The company denied the city’s claims and shared video with the Guardian that shows one of the vehicles quickly leaving the area. Reports of the incident have garnered outrage in San Francisco, which has been battling over the use of robotaxis vehicles in the city.

Concerns over driverless taxis in the city have been growing for months amid reports that the vehicles have caused mayhem, blocking thoroughfares and getting in the way of first responders.

Protesters, including taxi drivers and city transit workers, gathered outside the Cruise headquarters on Monday and mentioned the situation involving the robotaxis and the ambulance multiple times.

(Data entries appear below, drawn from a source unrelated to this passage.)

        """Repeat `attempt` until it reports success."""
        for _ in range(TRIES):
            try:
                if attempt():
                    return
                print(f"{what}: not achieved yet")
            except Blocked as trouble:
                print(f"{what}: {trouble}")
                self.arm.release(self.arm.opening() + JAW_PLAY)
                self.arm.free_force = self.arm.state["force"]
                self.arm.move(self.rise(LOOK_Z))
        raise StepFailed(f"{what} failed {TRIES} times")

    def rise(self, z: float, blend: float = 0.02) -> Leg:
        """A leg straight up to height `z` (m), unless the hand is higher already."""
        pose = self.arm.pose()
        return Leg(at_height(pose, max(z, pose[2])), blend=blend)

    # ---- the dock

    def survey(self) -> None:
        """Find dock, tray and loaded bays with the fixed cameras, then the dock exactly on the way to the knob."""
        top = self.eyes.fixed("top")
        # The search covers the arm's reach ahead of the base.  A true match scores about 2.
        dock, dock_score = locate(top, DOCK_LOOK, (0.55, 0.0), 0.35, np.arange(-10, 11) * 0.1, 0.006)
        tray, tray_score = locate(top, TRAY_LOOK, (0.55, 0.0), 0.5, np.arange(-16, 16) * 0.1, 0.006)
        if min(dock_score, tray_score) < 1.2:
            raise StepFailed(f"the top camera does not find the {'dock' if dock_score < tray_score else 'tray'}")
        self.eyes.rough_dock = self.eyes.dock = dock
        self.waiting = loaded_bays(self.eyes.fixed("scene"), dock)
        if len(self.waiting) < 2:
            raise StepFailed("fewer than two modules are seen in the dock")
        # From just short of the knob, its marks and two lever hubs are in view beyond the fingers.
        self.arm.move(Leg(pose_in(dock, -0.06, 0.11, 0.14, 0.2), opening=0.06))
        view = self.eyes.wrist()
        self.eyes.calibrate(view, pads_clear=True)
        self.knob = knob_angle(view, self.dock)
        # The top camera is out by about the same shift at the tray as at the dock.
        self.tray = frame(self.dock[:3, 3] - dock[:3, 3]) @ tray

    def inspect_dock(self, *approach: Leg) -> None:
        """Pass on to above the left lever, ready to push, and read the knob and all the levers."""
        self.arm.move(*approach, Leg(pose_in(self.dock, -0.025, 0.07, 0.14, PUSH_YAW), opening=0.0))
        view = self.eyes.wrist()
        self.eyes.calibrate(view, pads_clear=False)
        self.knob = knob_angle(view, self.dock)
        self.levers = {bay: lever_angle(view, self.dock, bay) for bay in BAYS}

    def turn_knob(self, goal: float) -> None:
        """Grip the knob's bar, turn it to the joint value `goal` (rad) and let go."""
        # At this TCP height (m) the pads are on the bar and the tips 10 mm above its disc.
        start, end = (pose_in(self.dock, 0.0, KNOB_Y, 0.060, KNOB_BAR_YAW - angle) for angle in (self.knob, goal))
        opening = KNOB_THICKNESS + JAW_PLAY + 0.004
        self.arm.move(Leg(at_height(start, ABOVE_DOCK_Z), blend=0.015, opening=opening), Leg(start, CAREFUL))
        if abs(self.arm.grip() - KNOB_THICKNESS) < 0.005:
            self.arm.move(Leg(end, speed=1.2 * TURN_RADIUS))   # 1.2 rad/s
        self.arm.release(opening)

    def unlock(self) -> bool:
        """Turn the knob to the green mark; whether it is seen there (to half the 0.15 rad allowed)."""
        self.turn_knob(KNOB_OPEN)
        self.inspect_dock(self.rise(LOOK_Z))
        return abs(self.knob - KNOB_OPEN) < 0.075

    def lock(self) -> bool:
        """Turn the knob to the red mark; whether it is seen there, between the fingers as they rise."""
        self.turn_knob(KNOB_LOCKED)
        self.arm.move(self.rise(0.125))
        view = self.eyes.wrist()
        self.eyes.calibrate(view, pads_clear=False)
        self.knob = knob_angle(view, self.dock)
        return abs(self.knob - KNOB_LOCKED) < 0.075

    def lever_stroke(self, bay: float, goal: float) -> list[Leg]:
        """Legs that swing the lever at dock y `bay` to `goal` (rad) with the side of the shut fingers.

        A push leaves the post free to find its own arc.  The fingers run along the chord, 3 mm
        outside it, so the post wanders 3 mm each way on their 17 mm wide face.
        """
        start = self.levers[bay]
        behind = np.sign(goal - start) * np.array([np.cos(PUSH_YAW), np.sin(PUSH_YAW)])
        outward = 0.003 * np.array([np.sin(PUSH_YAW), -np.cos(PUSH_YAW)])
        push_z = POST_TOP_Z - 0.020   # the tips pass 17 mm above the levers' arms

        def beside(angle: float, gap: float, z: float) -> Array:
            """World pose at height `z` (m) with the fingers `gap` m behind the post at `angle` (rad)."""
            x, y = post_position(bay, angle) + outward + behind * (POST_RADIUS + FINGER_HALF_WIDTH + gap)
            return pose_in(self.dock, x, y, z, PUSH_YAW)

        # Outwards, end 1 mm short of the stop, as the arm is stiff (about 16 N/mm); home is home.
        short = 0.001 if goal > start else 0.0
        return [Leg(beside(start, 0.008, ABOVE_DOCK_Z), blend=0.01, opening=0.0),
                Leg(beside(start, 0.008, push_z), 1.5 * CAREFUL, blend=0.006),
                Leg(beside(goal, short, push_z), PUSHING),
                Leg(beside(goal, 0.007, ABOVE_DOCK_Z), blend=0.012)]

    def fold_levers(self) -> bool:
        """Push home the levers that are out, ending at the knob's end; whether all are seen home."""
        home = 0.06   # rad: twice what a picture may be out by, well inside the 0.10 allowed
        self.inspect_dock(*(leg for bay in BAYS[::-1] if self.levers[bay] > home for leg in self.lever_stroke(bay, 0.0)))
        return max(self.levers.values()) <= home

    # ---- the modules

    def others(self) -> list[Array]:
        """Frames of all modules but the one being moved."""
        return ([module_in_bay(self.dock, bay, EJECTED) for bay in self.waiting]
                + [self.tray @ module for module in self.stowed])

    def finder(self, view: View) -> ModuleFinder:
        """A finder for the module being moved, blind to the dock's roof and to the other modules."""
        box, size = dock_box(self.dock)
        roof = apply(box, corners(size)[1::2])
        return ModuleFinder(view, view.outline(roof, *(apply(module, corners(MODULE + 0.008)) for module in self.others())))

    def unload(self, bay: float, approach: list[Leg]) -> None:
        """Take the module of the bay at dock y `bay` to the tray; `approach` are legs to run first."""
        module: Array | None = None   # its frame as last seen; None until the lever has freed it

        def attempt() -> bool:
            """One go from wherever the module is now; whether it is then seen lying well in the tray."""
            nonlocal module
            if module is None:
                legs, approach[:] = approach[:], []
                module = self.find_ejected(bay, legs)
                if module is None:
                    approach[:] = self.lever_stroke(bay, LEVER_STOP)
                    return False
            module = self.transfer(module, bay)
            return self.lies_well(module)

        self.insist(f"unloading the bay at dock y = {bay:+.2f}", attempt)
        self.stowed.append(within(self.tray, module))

In an incident on 14 August, first responders were treating a pedestrian who had been struck by a vehicle and had life-threatening injuries with significant bleeding. Two autonomous Cruise vehicles had stopped in nearby lanes and were not moving, “blocking ingress and egress”, according to a San Francisco fire department report obtained by Forbes.

As the emergency crews loaded the patient into an ambulance, the vehicles remained stopped in the two lanes and police attempts to takeover the vehicles manually were unsuccessful, the report states. The fire department had to locate a police officer on scene and ask him to move to his vehicle in order to leave the scene, which the report states “further delayed patient care”.

“This delay, no matter how minimal, contributed to a poor [patient] outcome,” an unidentified first responder wrote in the report. “In any significant traumatic event, time is of the essence to transport the [patient] to definitive care in order to give them the best possible chance at survival.”

Cruise disputes the fire department’s claims and offers a different account of what happened. The vehicles encountered the emergency scene, the company said in a statement, and one left the area when a stoplight turned green while the other stopped “to yield to first responders” who were directing traffic. During the entire period the vehicle was stopped, traffic was “unblocked and flowing” to the right of the robotaxi.

“The ambulance behind the AV had a clear path to pass the AV as other vehicles, including another ambulance, proceeded to do. As soon as the victim was loaded into the ambulance, the ambulance left the scene immediately and was never impeded from doing so by the AV,” a spokesperson, Tiffany Testo, said in a statement.

Video of the incident provided by Cruise and viewed by the Guardian shows three Cruise vehicles, along with other cars, near the scene as first responders are arriving. Two autonomous vehicles leave the area – one continues up the street, away from first responders, where it briefly pauses before continuing on.

A stalled Cruise vehicle remained on scene with cars – including an ambulance –passing in the lane to the right of the vehicle. The ambulance assisting the victim did not pass to the right of the vehicle and instead drove on its left side.

The patient died 20 to 30 minutes after reaching the hospital, according to the fire department’s report.

Testo noted that the patient’s death was caused by a human driver, and pointed to the company’s safety record.

“During the course of more than 3 million miles of fully autonomous driving in San Francisco we’ve seen an enormous number of emergency vehicles – more than 168,000 interactions just in the first seven months of this year alone,” she said in a statement. “Our technology is always improving, and we maintain an open line of communication with first responders to receive feedback and discuss specific incidents to improve our response.”

Last month, California regulators had allowed Cruise and the Google spinoff Waymo to expand and operate robotaxis throughout San Francisco at all hours. The companies had previously been operating a small fleet of vehicles without drivers during off-peak hours.

Just a week later, Cruise agreed to cut its robotaxi fleet in the city in half as authorities investigate two crashes.

Waymo and Cruise have disputed some accounts of the vehicles causing problems and argued the technology is safe and beneficial.